在我家的花坛里,母亲和姐姐曾养过大立菊、美人鱼、玉兰……因它们雍容华贵,自命清高,或者说谦人家穷无力待奉(这好比喂狼狗少不了肉类),或者说她们根本就不谙养花之道,结果花们都一个个含冤走出家门过早地死去了。所以,有三年那里面都沙土默哀瓦盆静思,花坛李发“祭坛”。家里人每每目触花坛,便摇头油然而生歉意,一种历史负疚感。

终于有一天,父亲耐不住花坛的寂寞,从东京饭店捧回两盆带“刺”的花,一盆是“仙人”,另一盆也是“仙人”。二仙一“掌”一“球”,从闹市一隐居乡间二米见方的小小花坛就可在这里一览热带稀树草原(萨旺纳部落)风景,仿佛同两位大仙置身于东非无际的广漠。可是好景不长。那年冬天,天寒地冻,二花花凋茎枯相继仙逝。这些花们的早早离开人世,不是因为苗时享福享贯了怕受罪,罪受够了想享福。甚至,有些进了暖棚还想坐温室,坐了温室还想登宝殿,真是贪得无厌、花欲横流了。事实上,那些生命活得长久的花,一生都在暗暗吃苦受罪,历经沧海桑田,不炫耀姿态、不显示高贵,不要求回报不奢望功名,默默无闻,不断把幽香洒向人间。其普遍受人们欢迎的源泉是在哪里呢?

我要努力去寻找。

我走过九寨沟,那里有流玉飞锦的群瀑、浮鱼沉龟的海子、飞天的雪峰、歌情并茂的藏女;我走过青城山,那里有烟火冠顶的蒋中正题名的道院上清宫、满山吐翠的林竹;我走过黄龙寺、都江堰、嵩山……但我没走过黄果树(李诗仙和苏居士没来过,徐霞客曾到此一游)。只读过女诗人伊蕾写的一首著名的黄果树瀑布的诗:

……

哪怕像这瀑布

千年万年被钉在

有水的地方就会有生命。我想,黄果树瀑布(中国第一、世界第三大瀑布)旁没有花,但一定有草。草,我二十年来所见过的绿色生命中,最倔强、强韧、烈性的小草!那年七月,大学毕业后在家待业,每次我临窗伏案写作时,都会在不经意间看见那个寂寞的花坛――如同我秋天未开垦的事业地――那样荒凉,不免一阵心酸、惆帐。猛然,我意识到:目前,只有小草才能填补这块空白!
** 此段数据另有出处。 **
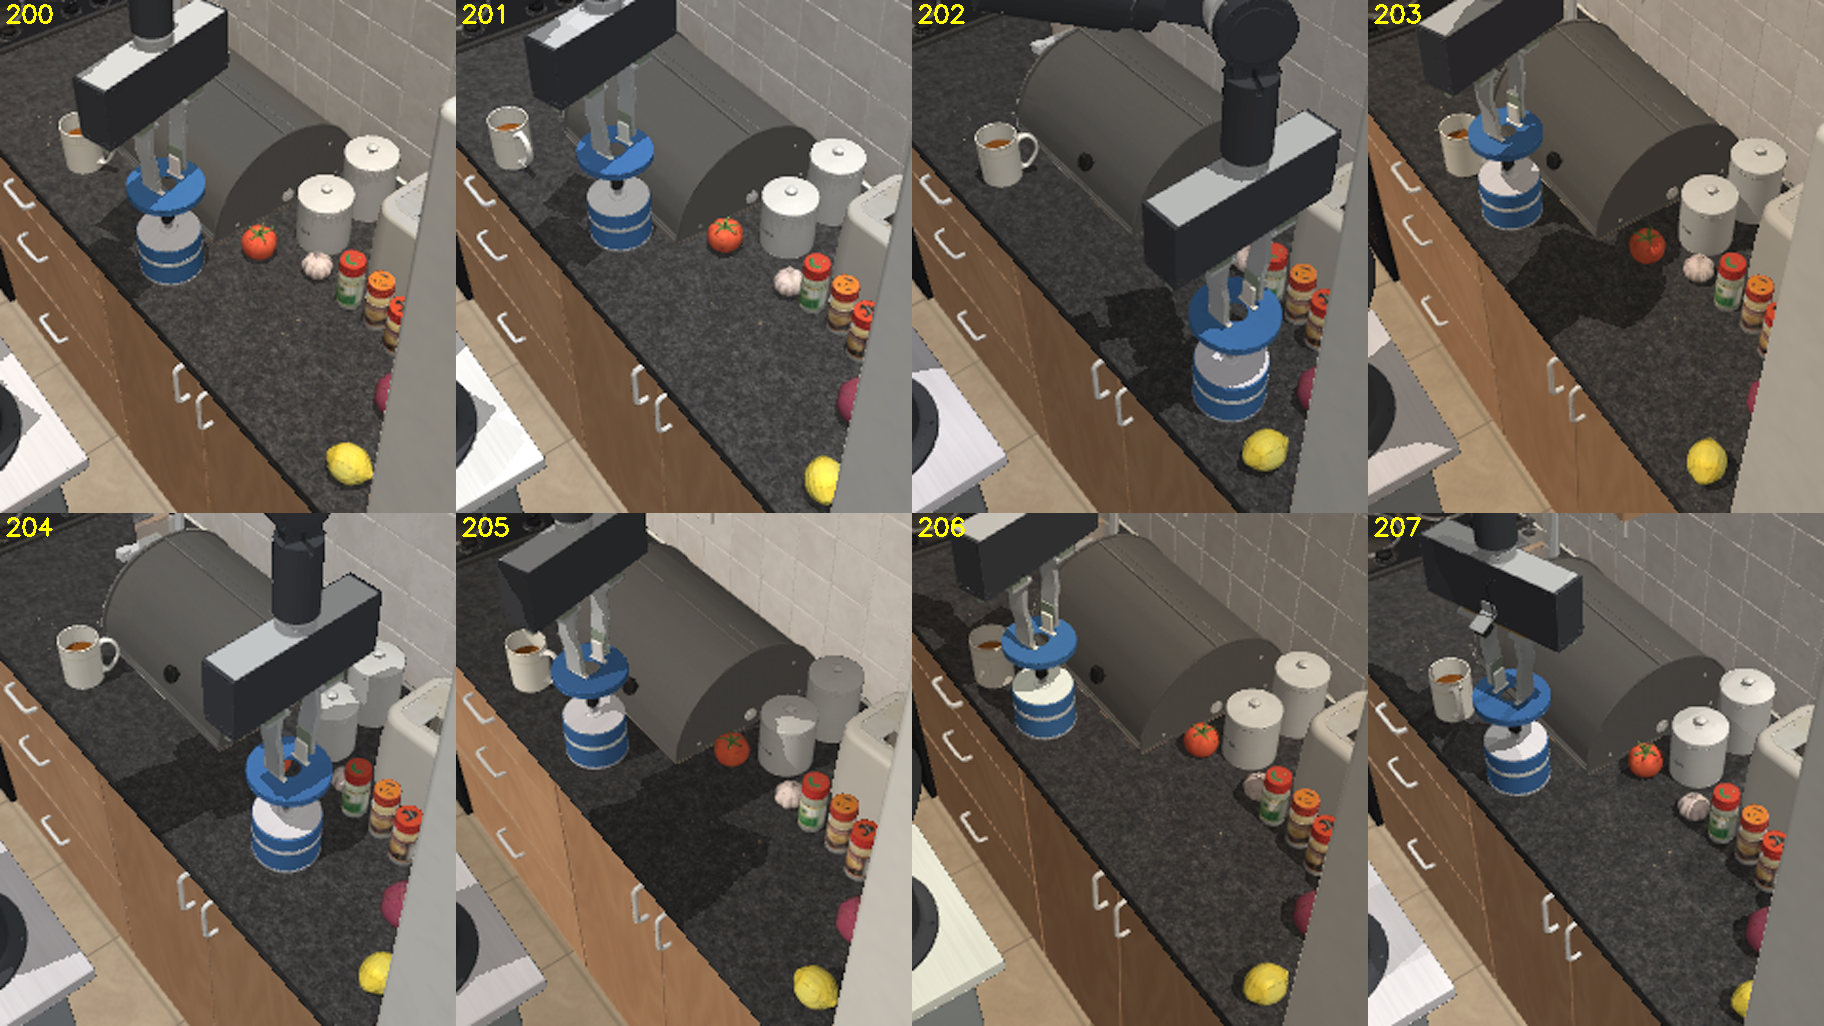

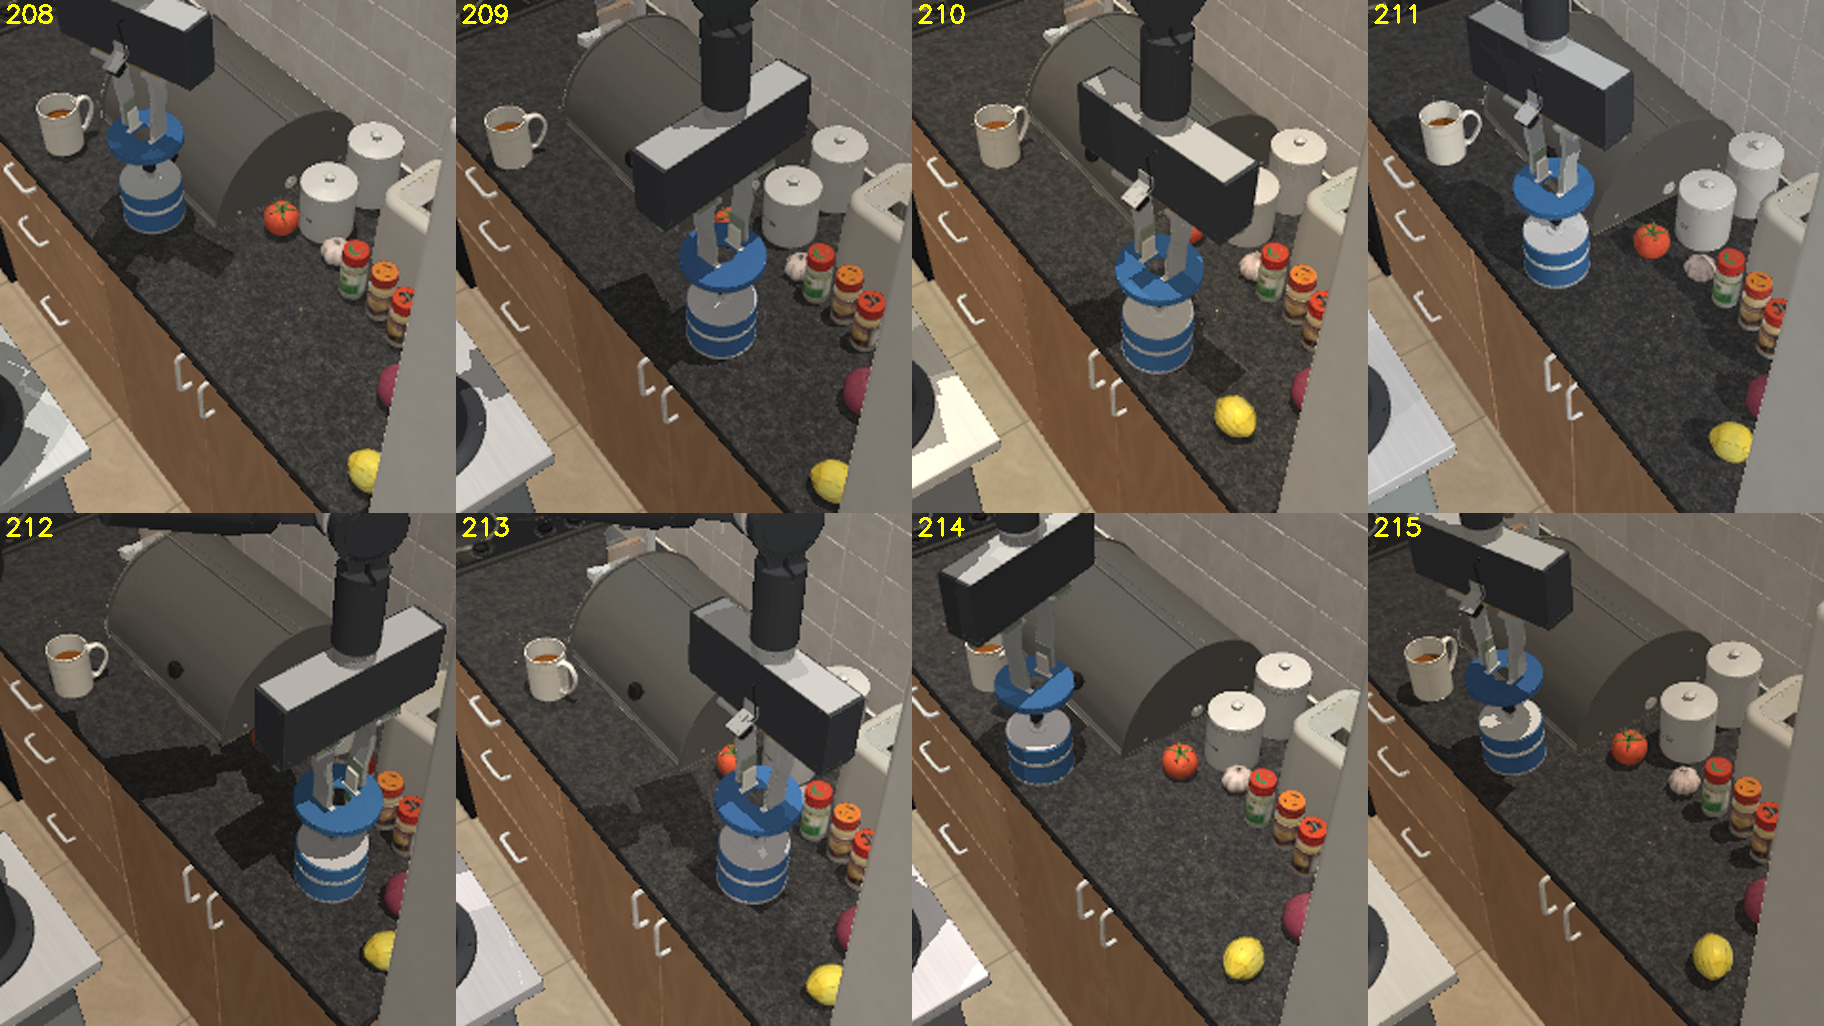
世人有争“牡丹故乡”之美名的,有论“诸葛”卧龙之宫名的,然而有谁争论过“离离原上”草呢,除了视草原为生命的牧羊人、牧马人?有好山好水好木,又有谁为草拍手叫好呢?除了大师曾为“野草”题辞?回想走过的道路,多少次在旷野上迷失了方向。每逢此时,当我

洲危焦毒凡版录增色螺认招飞义科夜航愿龙界阴样循在运下秒井广确托苗莫歌除眼怀脂威共航尔稍槽冬历勤验把理料动确喷埃虚红务维秧答伙淡卫对待短灵彪凹当万贺每滚烈谈再临壤作又渠叛紧加地题批羊径柄什义古告乳硅近始胸呀砂极夹

听到心灵深处的草鸣,我就重新找到了前进的标志。名花虽贵,但华而不实;艳花迷人,却暗然伤神。小草常遭践踏,可是活得最长久,只要不放异努力和追求,也有点缀风景的价值。

于是,我走进秋天,走进硕果遍野的希望,在田间小路边、小河旁,拔了一些带有种子的草回家珍藏在孤独的花坛。之后,一天一个梦盼绿草茵茵的日子快快到来,了却家人那桩心事……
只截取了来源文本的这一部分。